Kurdish style pilaf with tomatoes, thyme and capsicum
A lot of what’s marketed as health food is heavily processed. Vegan ‘meat’ is an obvious example, but check the fine print on the back of products in the ‘health’ sections of supermarkets and see what that low-calorie, no added sugar snack actually contains. There’s a great article about the rise and rise of ultra-processed food in The Guardian: How Ultra-processed Food Took Over Your Shopping Basket by by culinary journalist Bee Wilson. Highly recommended.
‘Ultra-processed foods (or UPF) now account for more than half of all the calories eaten in the UK and US, and other countries are fast catching up. UPFs are now simply part of the flavour of modern life. These foods are convenient, affordable, highly profitable, strongly flavoured, aggressively marketed—and on sale in supermarkets everywhere.’

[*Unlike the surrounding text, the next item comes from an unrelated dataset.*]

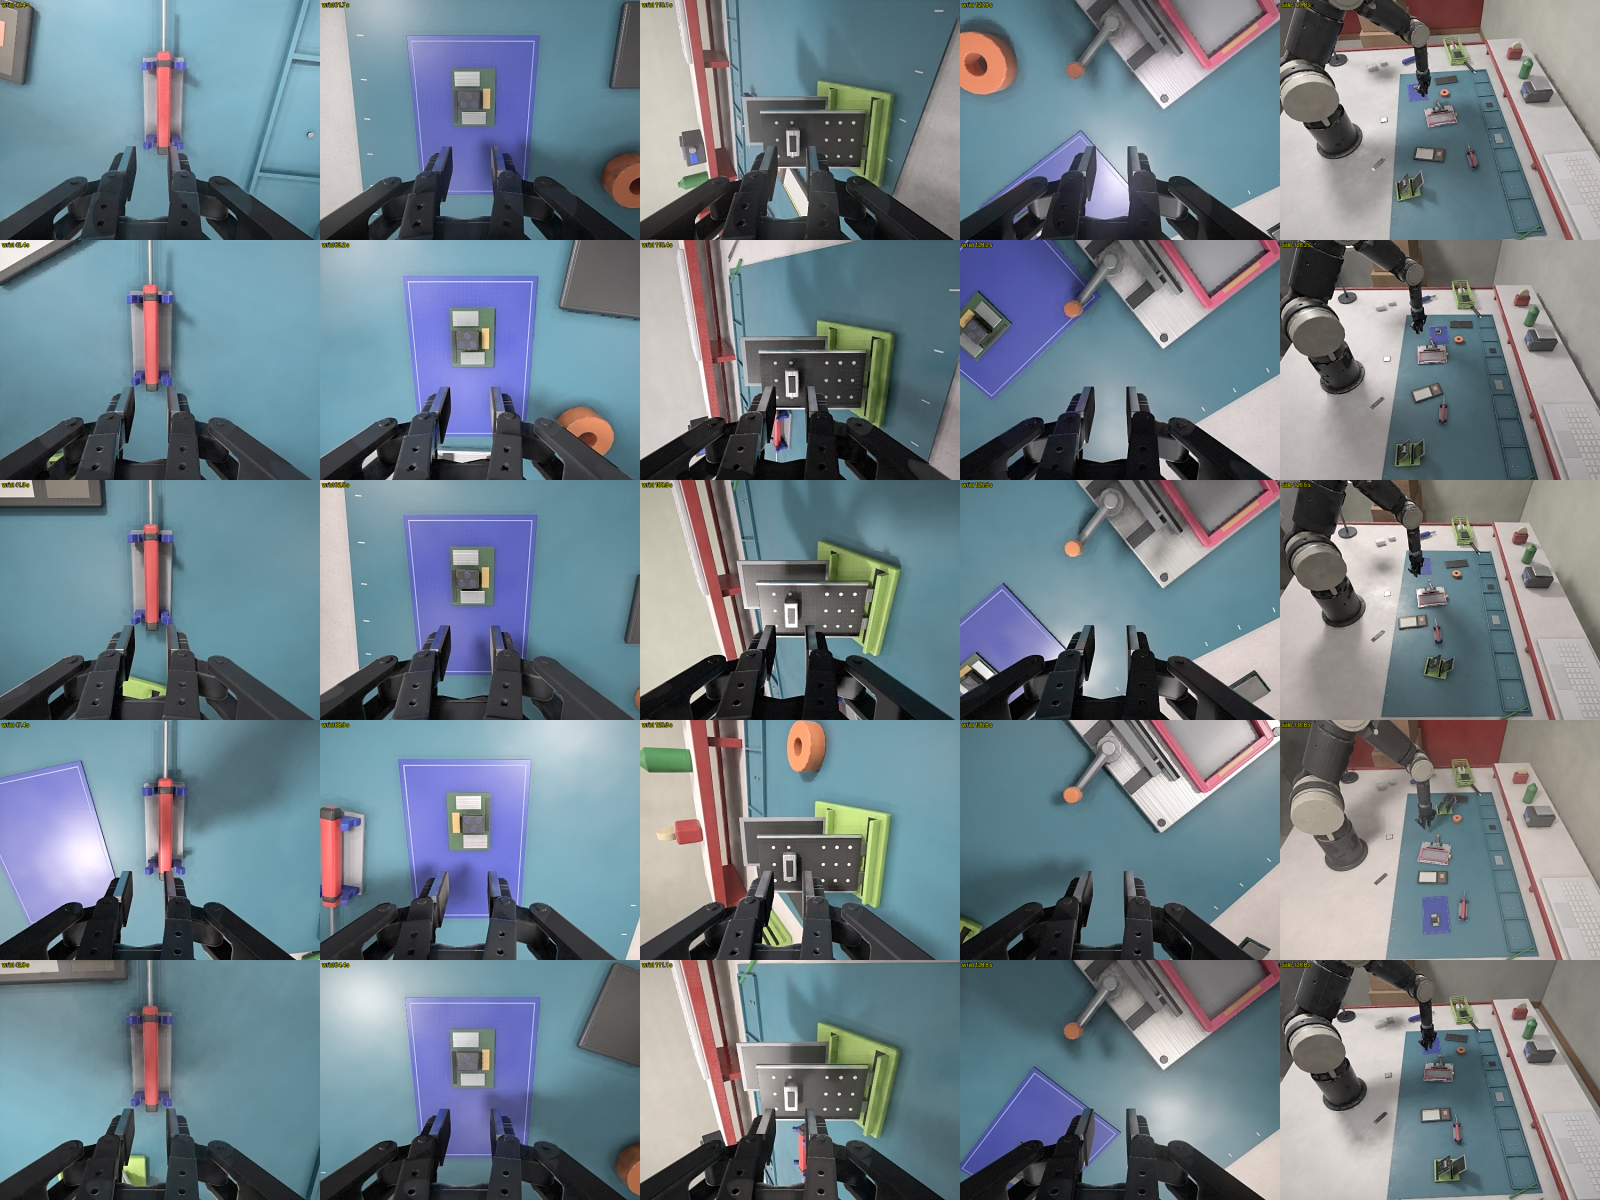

BTW I did eventually obtain both products. I ordered Dutch cocoa powder online and bought bulgur wheat from Harris Farm in the nearby Broadway shopping centre. I wanted the cocoa for chocolate and almond ricotta to accompany poached pears, and the bulgur for a Kurdish pilaf with tomatoes—a recipe I picked up forever ago from an anthropologist friend who’d done fieldwork in eastern Turkey.